Pipeline notes: long COVID, RSV, and measles
Elia said Invivyd is excited to begin clinical exploration of antibodies in long COVID and post-vaccination syndrome, referencing prior disclosure earlier in the quarter. He also noted that ACIP had announced it would hold a “full discussion” on both topics at a meeting scheduled for March 18-19, which the company said it would watch with interest. Elia added that Invivyd’s collaboration with the SPEAR Study Group has yielded a clinical trial design the company is moving forward “with all haste.”
On RSV, Elia said Invivyd identified a “highly potent, potentially best-in-class RSV antibody” in the fourth quarter and believes its properties are competitive with current standard of care in certain neonatal and pediatric populations. In the Q&A, Chief Scientific Officer Dr. Robbie Allen said Invivyd applied lessons from COVID antibody development, including designing with evolutionary drift in mind. Allen said RSV has shown “a considerable amount of drift” since the screening that supported currently marketed antibodies, and he described Invivyd’s program as intended to address drift and “known liabilities” of existing actives.
On measles, Elia reiterated prior guidance that Invivyd expects to update investors in the first half of the year. In response to an analyst question, he discussed potential use cases in conceptual terms, including treatment, post-exposure prophylaxis, outbreak response (including “ring immunization” concepts), and the idea of using antibodies as a “vaccine enhancement” approach for very young children. Allen added that the measles program was driven by inbound requests from healthcare providers for a solution in treatment or post-exposure prophylaxis settings.
Financial results: revenue growth and cash position
Chief Financial Officer Bill Duke said PEMGARDA net revenues grew 31% over third quarter 2025 and 25% over fourth quarter 2024. Duke reported 2025 full-year net revenues of $53.4 million, which he attributed to continued efforts to drive market awareness.

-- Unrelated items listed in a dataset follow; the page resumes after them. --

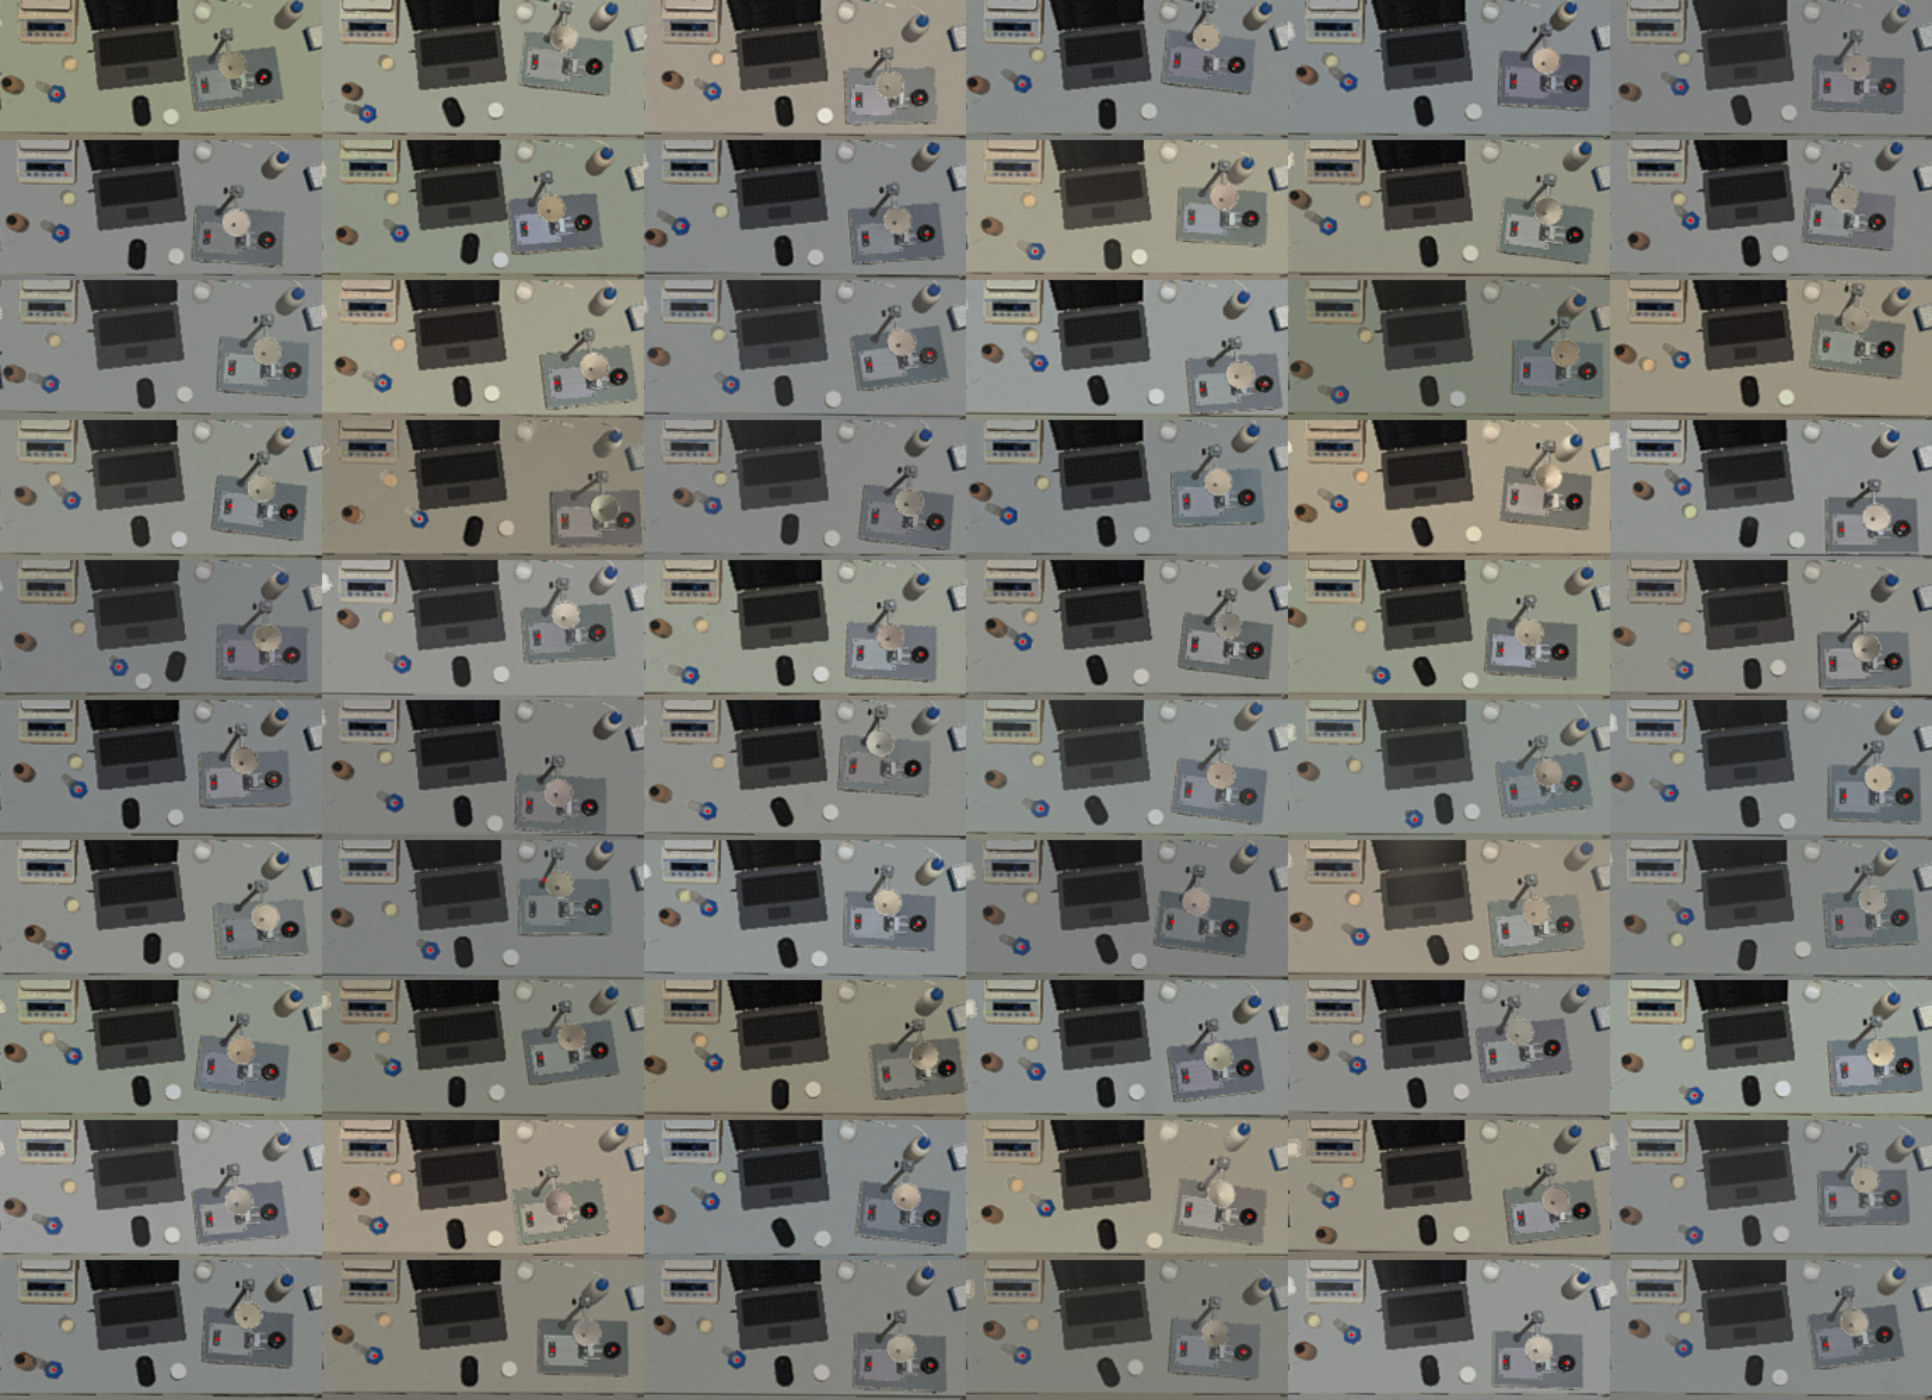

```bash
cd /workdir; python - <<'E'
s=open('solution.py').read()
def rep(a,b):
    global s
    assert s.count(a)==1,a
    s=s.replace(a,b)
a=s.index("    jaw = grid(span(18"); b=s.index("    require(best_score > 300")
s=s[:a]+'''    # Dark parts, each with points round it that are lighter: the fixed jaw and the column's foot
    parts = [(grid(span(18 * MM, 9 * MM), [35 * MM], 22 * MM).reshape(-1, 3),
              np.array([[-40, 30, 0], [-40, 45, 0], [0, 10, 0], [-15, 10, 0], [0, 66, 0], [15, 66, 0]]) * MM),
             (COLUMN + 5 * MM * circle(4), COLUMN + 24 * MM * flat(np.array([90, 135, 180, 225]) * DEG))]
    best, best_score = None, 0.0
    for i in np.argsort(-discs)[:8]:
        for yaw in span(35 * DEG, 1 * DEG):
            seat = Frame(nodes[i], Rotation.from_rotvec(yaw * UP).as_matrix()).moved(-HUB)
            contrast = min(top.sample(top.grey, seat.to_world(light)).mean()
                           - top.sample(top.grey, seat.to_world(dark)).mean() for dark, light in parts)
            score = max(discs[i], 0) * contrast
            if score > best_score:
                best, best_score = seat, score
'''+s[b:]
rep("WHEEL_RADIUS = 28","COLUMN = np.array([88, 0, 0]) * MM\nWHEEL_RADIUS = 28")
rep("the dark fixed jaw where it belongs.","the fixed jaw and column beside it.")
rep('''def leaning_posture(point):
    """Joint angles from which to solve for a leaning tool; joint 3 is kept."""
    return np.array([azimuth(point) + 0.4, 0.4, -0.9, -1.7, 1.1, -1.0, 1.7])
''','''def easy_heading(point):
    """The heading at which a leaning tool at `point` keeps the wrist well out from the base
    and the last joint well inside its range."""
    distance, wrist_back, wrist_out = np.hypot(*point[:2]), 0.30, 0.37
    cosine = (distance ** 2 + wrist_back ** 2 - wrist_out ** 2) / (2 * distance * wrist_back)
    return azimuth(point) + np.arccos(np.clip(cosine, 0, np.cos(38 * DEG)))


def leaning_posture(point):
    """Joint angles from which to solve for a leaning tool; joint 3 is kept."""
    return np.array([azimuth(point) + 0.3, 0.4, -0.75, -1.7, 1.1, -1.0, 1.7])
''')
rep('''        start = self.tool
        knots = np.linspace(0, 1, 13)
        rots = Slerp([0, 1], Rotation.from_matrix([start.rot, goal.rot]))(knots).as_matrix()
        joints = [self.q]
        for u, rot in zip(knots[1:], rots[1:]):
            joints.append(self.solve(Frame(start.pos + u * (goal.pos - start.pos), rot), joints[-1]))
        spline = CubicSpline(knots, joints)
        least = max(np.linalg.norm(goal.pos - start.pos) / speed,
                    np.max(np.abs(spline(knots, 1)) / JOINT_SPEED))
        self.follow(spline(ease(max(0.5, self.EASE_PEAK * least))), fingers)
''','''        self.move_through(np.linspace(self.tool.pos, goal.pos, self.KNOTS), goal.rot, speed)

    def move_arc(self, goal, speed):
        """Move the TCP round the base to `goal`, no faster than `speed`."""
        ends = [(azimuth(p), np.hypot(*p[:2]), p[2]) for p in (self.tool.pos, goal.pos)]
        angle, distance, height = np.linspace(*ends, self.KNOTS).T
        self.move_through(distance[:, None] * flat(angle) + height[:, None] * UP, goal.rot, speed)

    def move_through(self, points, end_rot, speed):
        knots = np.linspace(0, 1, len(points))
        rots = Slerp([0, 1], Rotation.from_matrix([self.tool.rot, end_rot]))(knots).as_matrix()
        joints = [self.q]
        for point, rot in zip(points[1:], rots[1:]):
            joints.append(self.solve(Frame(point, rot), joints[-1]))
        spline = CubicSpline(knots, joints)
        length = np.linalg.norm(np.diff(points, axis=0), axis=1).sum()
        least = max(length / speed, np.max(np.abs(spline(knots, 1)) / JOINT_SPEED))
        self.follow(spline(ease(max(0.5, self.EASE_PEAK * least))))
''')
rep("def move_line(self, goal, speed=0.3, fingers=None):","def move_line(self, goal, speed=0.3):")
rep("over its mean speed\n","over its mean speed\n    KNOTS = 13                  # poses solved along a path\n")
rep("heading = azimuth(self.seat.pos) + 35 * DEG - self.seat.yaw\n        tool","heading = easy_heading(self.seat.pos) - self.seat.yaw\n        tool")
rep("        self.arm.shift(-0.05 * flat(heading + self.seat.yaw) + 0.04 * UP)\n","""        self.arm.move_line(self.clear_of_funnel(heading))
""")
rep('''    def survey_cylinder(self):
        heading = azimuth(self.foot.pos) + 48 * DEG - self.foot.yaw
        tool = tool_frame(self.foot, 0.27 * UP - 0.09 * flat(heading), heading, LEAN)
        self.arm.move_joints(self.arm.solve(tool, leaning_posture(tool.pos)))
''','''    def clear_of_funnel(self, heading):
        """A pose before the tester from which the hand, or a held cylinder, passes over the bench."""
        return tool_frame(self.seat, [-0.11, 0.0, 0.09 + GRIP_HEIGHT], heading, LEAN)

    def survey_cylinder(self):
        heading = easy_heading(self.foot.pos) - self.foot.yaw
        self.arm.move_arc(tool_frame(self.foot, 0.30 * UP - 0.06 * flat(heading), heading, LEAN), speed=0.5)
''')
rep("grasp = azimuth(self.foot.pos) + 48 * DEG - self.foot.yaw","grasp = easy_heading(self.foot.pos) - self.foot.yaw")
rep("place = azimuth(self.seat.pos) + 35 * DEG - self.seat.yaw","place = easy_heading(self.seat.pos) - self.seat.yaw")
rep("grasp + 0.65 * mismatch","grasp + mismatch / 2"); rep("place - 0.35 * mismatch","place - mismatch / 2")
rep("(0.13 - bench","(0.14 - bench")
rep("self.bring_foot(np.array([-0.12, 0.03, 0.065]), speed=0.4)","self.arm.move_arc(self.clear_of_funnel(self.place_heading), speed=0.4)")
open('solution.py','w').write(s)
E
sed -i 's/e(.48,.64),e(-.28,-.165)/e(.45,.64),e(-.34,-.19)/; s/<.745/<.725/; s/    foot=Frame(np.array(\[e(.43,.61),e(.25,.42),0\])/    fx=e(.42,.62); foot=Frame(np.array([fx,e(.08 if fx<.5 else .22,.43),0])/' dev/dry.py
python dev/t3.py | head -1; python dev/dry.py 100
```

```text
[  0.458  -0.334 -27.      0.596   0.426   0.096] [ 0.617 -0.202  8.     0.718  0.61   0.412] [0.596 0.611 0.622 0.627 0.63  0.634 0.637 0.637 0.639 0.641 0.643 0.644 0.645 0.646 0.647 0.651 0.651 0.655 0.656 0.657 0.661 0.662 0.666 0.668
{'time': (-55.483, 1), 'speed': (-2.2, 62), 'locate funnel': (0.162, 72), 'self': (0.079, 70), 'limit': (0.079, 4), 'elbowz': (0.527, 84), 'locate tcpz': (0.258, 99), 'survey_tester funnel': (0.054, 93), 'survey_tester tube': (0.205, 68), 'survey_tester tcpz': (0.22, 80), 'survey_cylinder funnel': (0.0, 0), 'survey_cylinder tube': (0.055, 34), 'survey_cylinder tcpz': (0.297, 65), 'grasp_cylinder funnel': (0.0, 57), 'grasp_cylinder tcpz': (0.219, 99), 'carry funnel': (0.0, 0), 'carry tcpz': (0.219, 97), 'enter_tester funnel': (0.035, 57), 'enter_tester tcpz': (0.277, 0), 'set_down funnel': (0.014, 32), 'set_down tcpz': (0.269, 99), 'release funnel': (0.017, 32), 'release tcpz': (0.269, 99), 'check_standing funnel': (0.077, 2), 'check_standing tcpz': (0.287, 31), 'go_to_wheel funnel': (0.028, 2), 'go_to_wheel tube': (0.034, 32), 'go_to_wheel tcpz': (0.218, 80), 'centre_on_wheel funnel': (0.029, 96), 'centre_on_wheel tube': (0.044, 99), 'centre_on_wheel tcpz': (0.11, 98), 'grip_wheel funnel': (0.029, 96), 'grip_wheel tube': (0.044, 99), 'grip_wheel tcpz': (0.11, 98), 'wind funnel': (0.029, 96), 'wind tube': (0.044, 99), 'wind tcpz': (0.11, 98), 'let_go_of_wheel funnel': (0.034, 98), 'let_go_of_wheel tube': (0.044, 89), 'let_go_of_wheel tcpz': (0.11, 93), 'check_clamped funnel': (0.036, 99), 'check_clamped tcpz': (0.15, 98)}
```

Duke also said Invivyd raised over $200 million in the second half of 2025 and ended the year with $226.7 million in cash and cash equivalents. He said this leaves the company well-capitalized through anticipated pivotal data for VYD2311 in mid-2026 and, depending on PEMGARDA growth and “continued operational discipline,” potentially beyond that period.
About Invivyd (NASDAQ:IVVD)
Invivyd, Inc, a commercial-stage biopharmaceutical company, focuses on the discovery, development, and commercialization of antibody-based solutions for infectious diseases in the United States. The company developed INVYMAB, a platform that combines viral surveillance and predictive modeling with advanced antibody engineering. Its pipeline includes PEMGRADA (pemivibart) injection, a half-life extended investigational monoclonal antibody (mAb) for the prevention of COVID-19 in adults and adolescents; VYD2311, an mAb candidate which is in preclinical studies for the prevention or treatment for COVID-19; and adintrvimab, that is in phase 3 clinical trials for the prevention or treatment of COVID-19.